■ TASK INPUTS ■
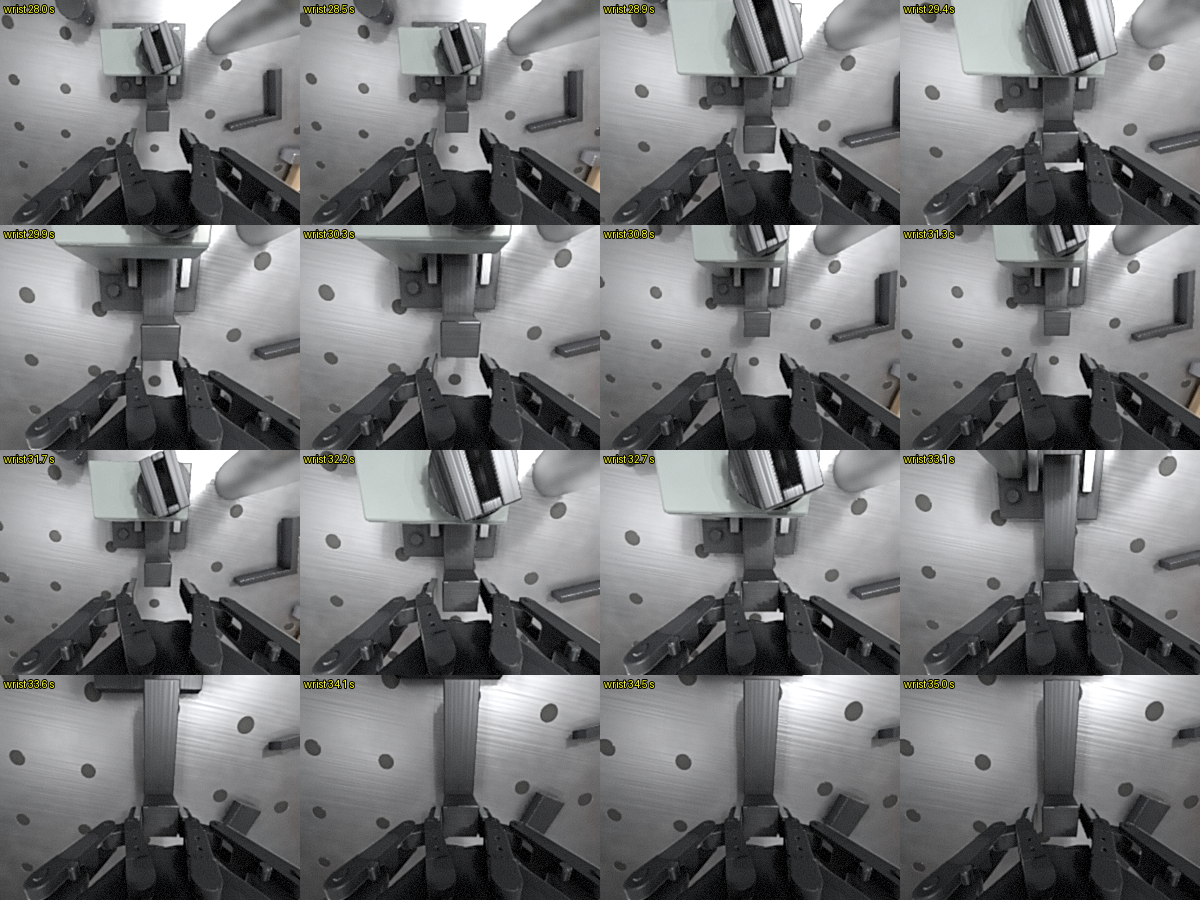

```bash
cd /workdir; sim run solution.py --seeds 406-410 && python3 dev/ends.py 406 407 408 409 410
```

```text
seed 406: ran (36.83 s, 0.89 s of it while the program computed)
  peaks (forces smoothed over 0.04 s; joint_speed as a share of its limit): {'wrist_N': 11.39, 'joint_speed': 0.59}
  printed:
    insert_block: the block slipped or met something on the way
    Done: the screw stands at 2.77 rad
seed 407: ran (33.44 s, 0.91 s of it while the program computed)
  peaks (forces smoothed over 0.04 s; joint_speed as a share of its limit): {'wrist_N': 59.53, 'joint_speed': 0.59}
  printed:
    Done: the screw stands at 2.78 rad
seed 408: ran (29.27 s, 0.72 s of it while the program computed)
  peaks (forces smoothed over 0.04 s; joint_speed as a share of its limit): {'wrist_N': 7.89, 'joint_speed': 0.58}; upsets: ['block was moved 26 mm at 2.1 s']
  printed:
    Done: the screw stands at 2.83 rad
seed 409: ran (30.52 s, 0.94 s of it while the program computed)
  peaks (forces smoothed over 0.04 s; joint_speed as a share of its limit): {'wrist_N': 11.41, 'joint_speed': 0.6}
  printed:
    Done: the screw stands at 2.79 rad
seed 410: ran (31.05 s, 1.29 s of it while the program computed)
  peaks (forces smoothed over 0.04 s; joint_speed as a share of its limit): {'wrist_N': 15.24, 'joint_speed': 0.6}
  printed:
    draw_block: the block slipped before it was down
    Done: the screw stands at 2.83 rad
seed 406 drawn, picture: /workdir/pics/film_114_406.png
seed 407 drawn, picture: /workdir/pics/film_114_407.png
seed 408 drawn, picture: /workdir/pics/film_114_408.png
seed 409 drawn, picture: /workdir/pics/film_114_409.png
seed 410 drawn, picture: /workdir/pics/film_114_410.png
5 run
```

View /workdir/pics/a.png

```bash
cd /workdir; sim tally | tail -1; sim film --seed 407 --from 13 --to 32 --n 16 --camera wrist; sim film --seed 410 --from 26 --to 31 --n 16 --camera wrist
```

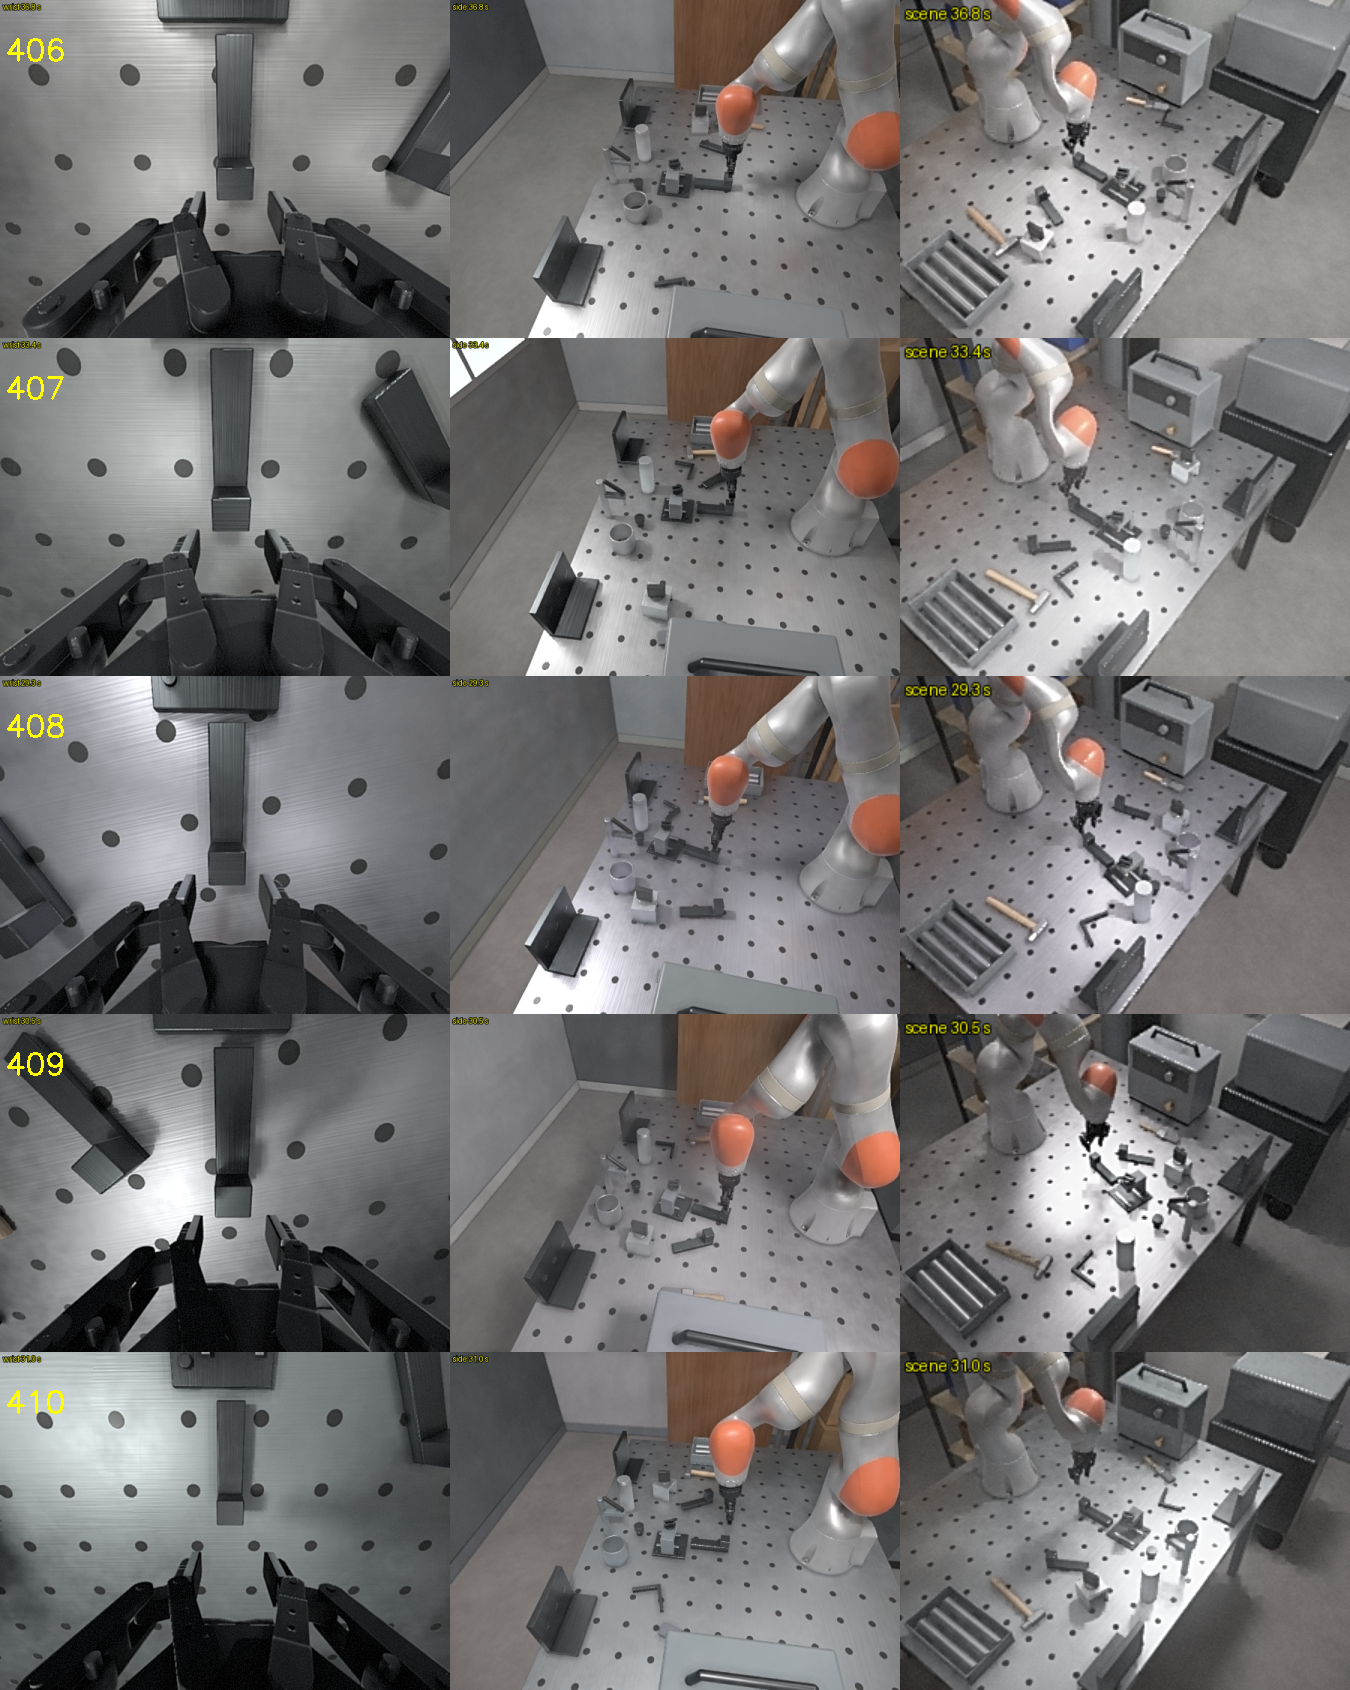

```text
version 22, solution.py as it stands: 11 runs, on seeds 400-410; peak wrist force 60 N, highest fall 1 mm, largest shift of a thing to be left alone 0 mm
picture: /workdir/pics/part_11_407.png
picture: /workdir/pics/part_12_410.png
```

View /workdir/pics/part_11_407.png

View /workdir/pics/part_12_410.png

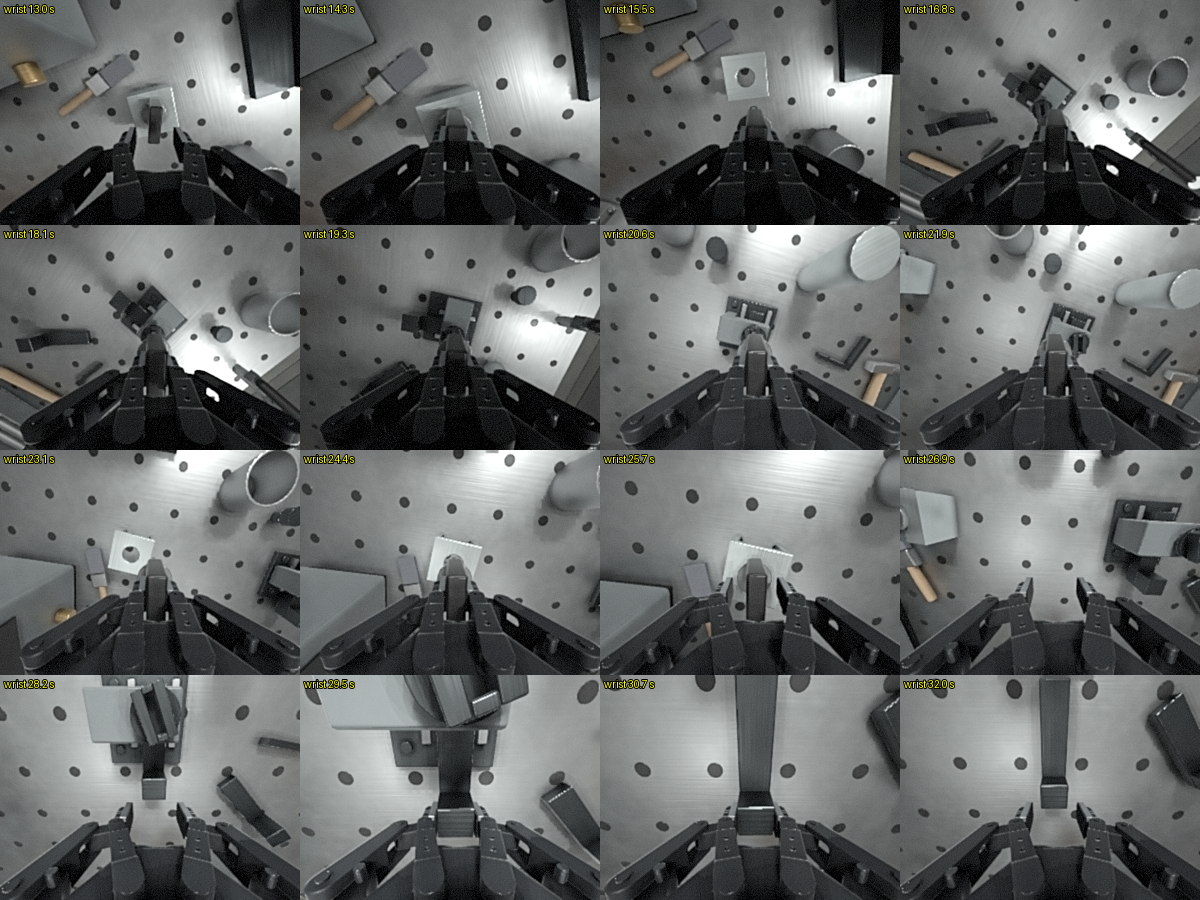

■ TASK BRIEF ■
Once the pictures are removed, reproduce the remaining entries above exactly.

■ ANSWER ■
```bash
cd /workdir; sim run solution.py --seeds 406-410 && python3 dev/ends.py 406 407 408 409 410
```

```text
seed 406: ran (36.83 s, 0.89 s of it while the program computed)
  peaks (forces smoothed over 0.04 s; joint_speed as a share of its limit): {'wrist_N': 11.39, 'joint_speed': 0.59}
  printed:
    insert_block: the block slipped or met something on the way
    Done: the screw stands at 2.77 rad
seed 407: ran (33.44 s, 0.91 s of it while the program computed)
  peaks (forces smoothed over 0.04 s; joint_speed as a share of its limit): {'wrist_N': 59.53, 'joint_speed': 0.59}
  printed:
    Done: the screw stands at 2.78 rad
seed 408: ran (29.27 s, 0.72 s of it while the program computed)
  peaks (forces smoothed over 0.04 s; joint_speed as a share of its limit): {'wrist_N': 7.89, 'joint_speed': 0.58}; upsets: ['block was moved 26 mm at 2.1 s']
  printed:
    Done: the screw stands at 2.83 rad
seed 409: ran (30.52 s, 0.94 s of it while the program computed)
  peaks (forces smoothed over 0.04 s; joint_speed as a share of its limit): {'wrist_N': 11.41, 'joint_speed': 0.6}
  printed:
    Done: the screw stands at 2.79 rad
seed 410: ran (31.05 s, 1.29 s of it while the program computed)
  peaks (forces smoothed over 0.04 s; joint_speed as a share of its limit): {'wrist_N': 15.24, 'joint_speed': 0.6}
  printed:
    draw_block: the block slipped before it was down
    Done: the screw stands at 2.83 rad
seed 406 drawn, picture: /workdir/pics/film_114_406.png
seed 407 drawn, picture: /workdir/pics/film_114_407.png
seed 408 drawn, picture: /workdir/pics/film_114_408.png
seed 409 drawn, picture: /workdir/pics/film_114_409.png
seed 410 drawn, picture: /workdir/pics/film_114_410.png
5 run
```

View /workdir/pics/a.png

```bash
cd /workdir; sim tally | tail -1; sim film --seed 407 --from 13 --to 32 --n 16 --camera wrist; sim film --seed 410 --from 26 --to 31 --n 16 --camera wrist
```


```text
version 22, solution.py as it stands: 11 runs, on seeds 400-410; peak wrist force 60 N, highest fall 1 mm, largest shift of a thing to be left alone 0 mm
picture: /workdir/pics/part_11_407.png
picture: /workdir/pics/part_12_410.png
```

View /workdir/pics/part_11_407.png

View /workdir/pics/part_12_410.png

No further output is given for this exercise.